Giggling, excited chatter, gossipy exchanges, teenage girls in groups, fun, freedom and feisty-ness are all hallmarks of living in a hostel.
I know I am probably biased when I say that every girl should live in hostel at least once in her lifetime. After all, I am a product of this place – where even a shy doormat of a girl transforms into a confident woman, ready to face the world. It is said that what doesn’t kill you only makes you stronger. Nowhere is this more evident than a hostel, where all your primal survival skills are put to the test, and you surprise yourself by discovering aspects of your personality that you never knew existed, as you struggle successfully to emerge a survivor. Here is a list of the skills that I, and every girl who has lived in a hostel, has picked up:
Rule number one of living in a hostel is to leave behind the fussy, picky, spoilt brat that you were at home. Because this is a place where Darwin’s laws apply. It is the survival of the fittest. Never mind if you have never stepped out of your comfort zone before, never mind if you have led a sheltered, protected life until now, never mind if you had an army of maids at home, who even made your bed. It’s time to let go of all that and learn to adapt quickly!

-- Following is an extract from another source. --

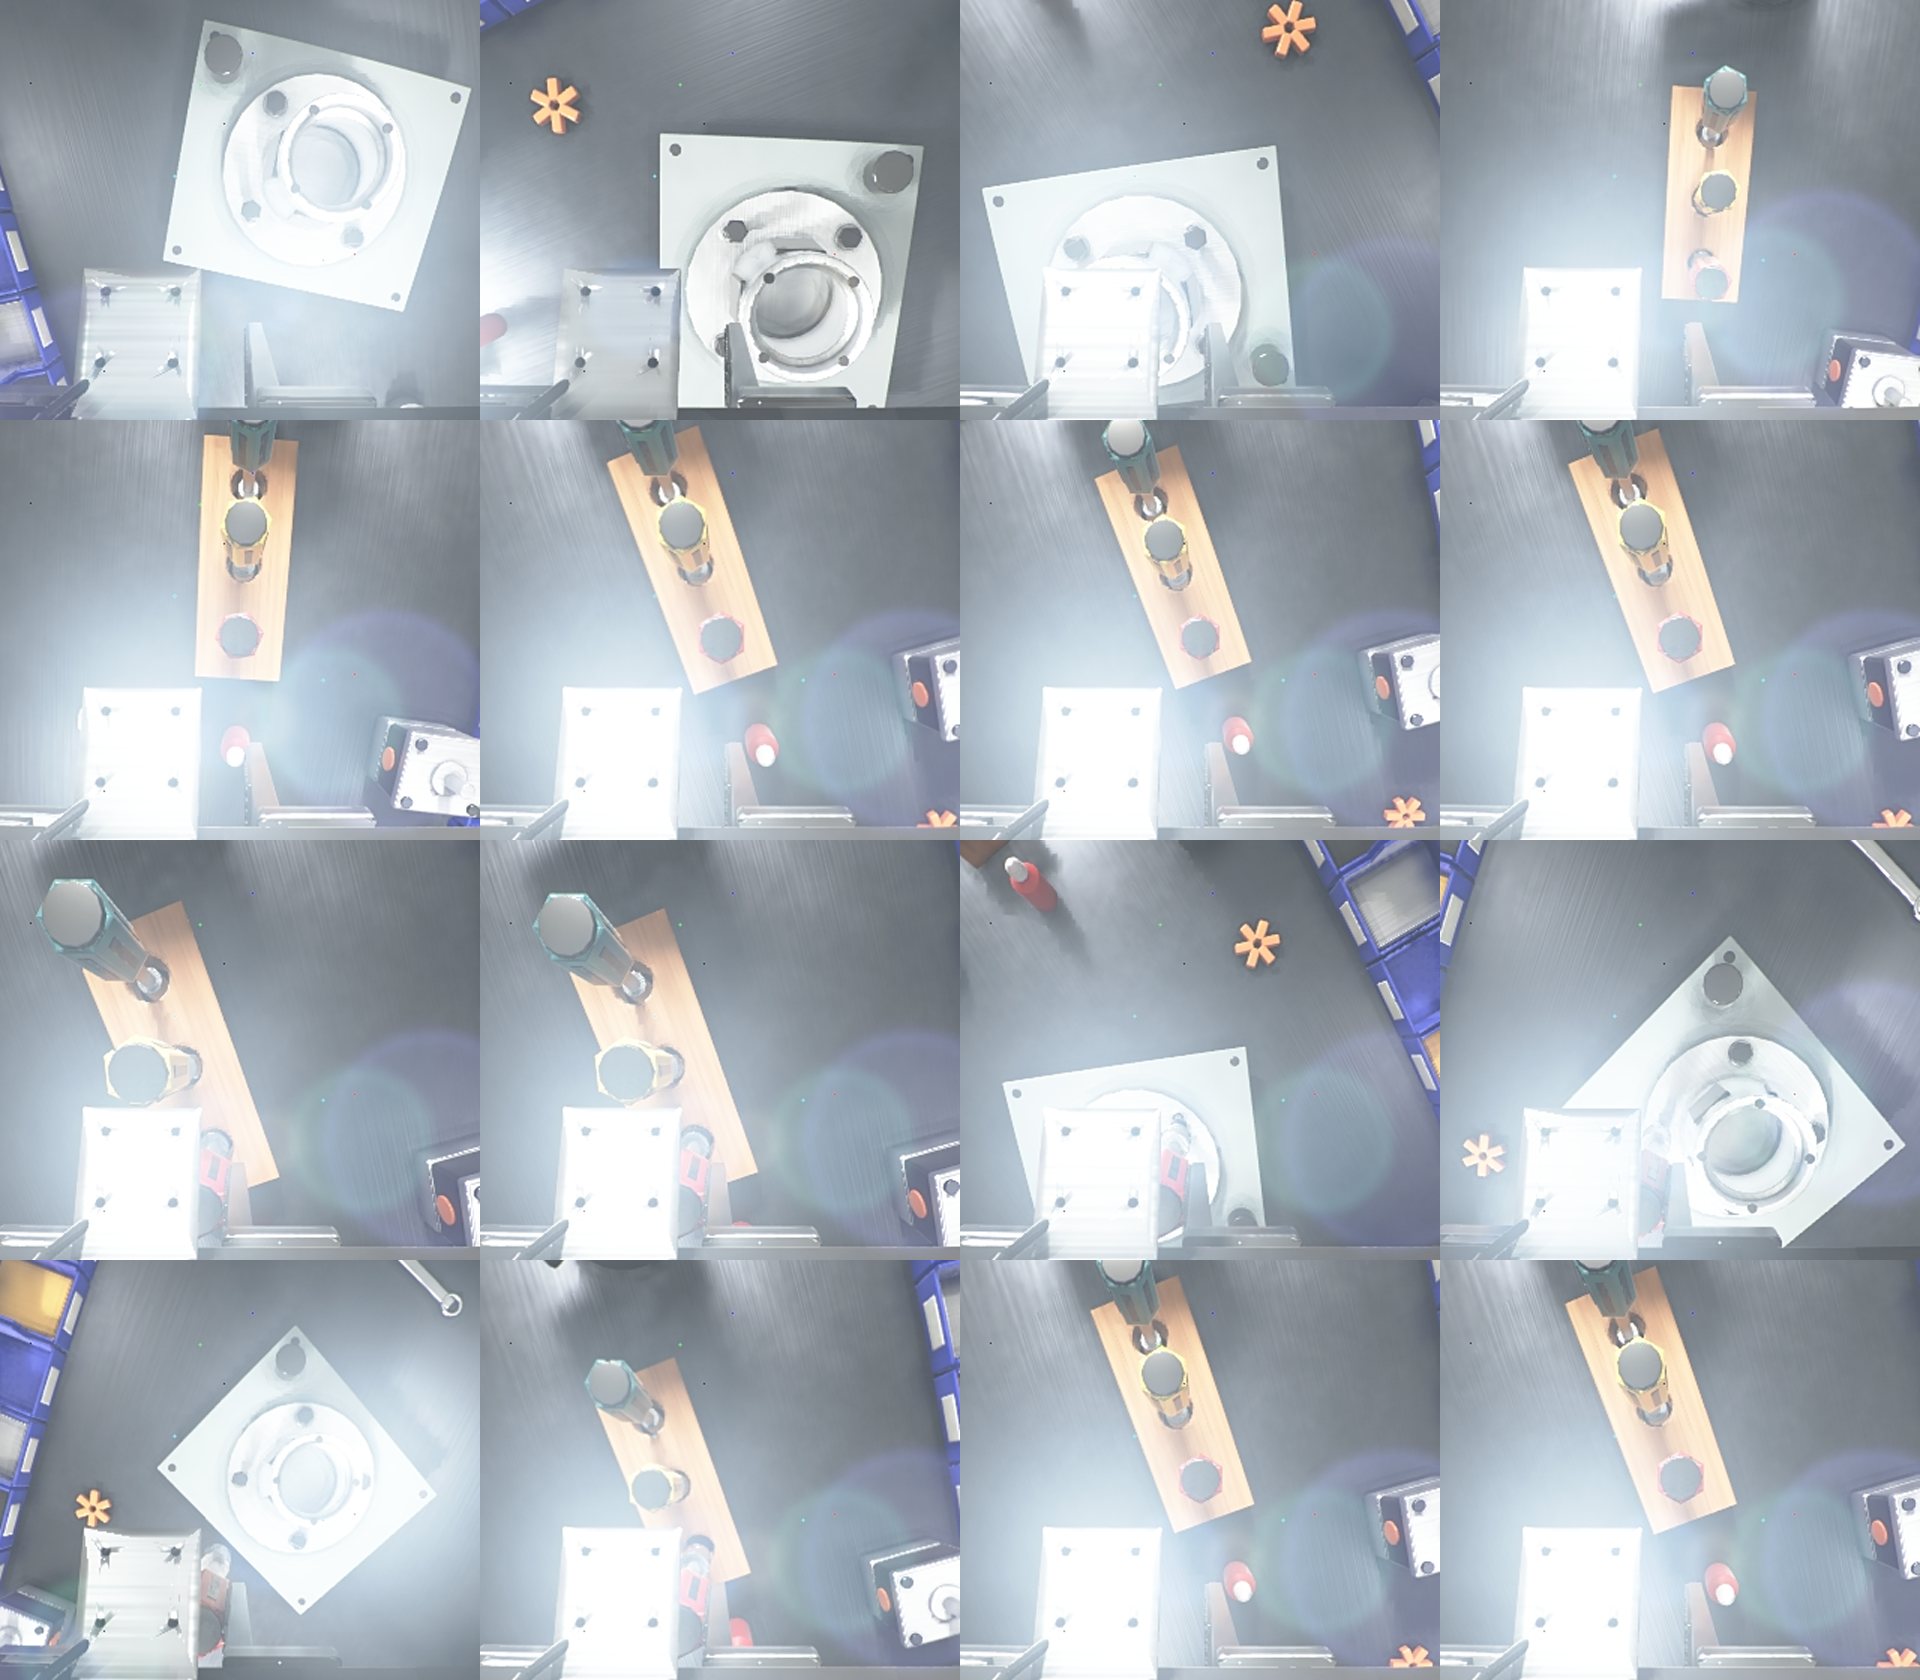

If you want to survive, you have to learn to eat any thing that is edible. I still remember fondly our hostel ‘rice plate’, costing all of 5 Rupees. With compartments for curd, one fluid sabzi, one dry sabzi, rice ‘daal marke’ (with a very miserly amount of daal and a few yellow coloured lentil grains on the rice), and some very oily pooris. It was a staple at lunch and dinner.
Too bad if you could not identify the shapeless sabzi disguised with plenty of oil and spice, you just ate it, and soon learnt to even like it.
Too bad if you did not like potato sabzi, because that was a daily must. Too bad if you did not like ‘baingan’ (brinjal), because you’d have to stay hungry. Too bad if you could not identify the shapeless sabzi disguised with plenty of oil and spice, you just ate it, and soon learnt to even like it. This skill – to be able to eat anything that is edible in times of a crisis, without complaining – is something every hostelite acquires in no time at all. It is a life skill that stays, and comes in handy even now.
Putting up with shared toilets and bathrooms, queuing up bleary-eyed for basic amenities every day makes a disciplined person out of the most reluctant, easy-going person. Basic survival skills are tested. Fight or flight? Well, you fight back the tears, pull yourself together and gear up for a daily struggle as you realise that living in a hostel in no flight of fantasy!
Being thrown in with hundreds of teenaged girls from various backgrounds, of differing habits and varied temperaments, but all working to become a part of the same profession is an eye-opener. You realize that there are people in this world other than yourself, who have grown up differently, think differently, and live differently. You learn to accept, tolerate, ignore what is unacceptable, and take it all in your stride patiently.
While you cannot be friends with everybody, you learn to still live with girls who may not be on the same wavelength as you. Your own attitude towards people undergoes a sea of change as you get to know the real personalities behind the facades. You learn never to judge a book by its cover. The best friends I have made in my hostel had nothing in common with me, and yet we connected as humans.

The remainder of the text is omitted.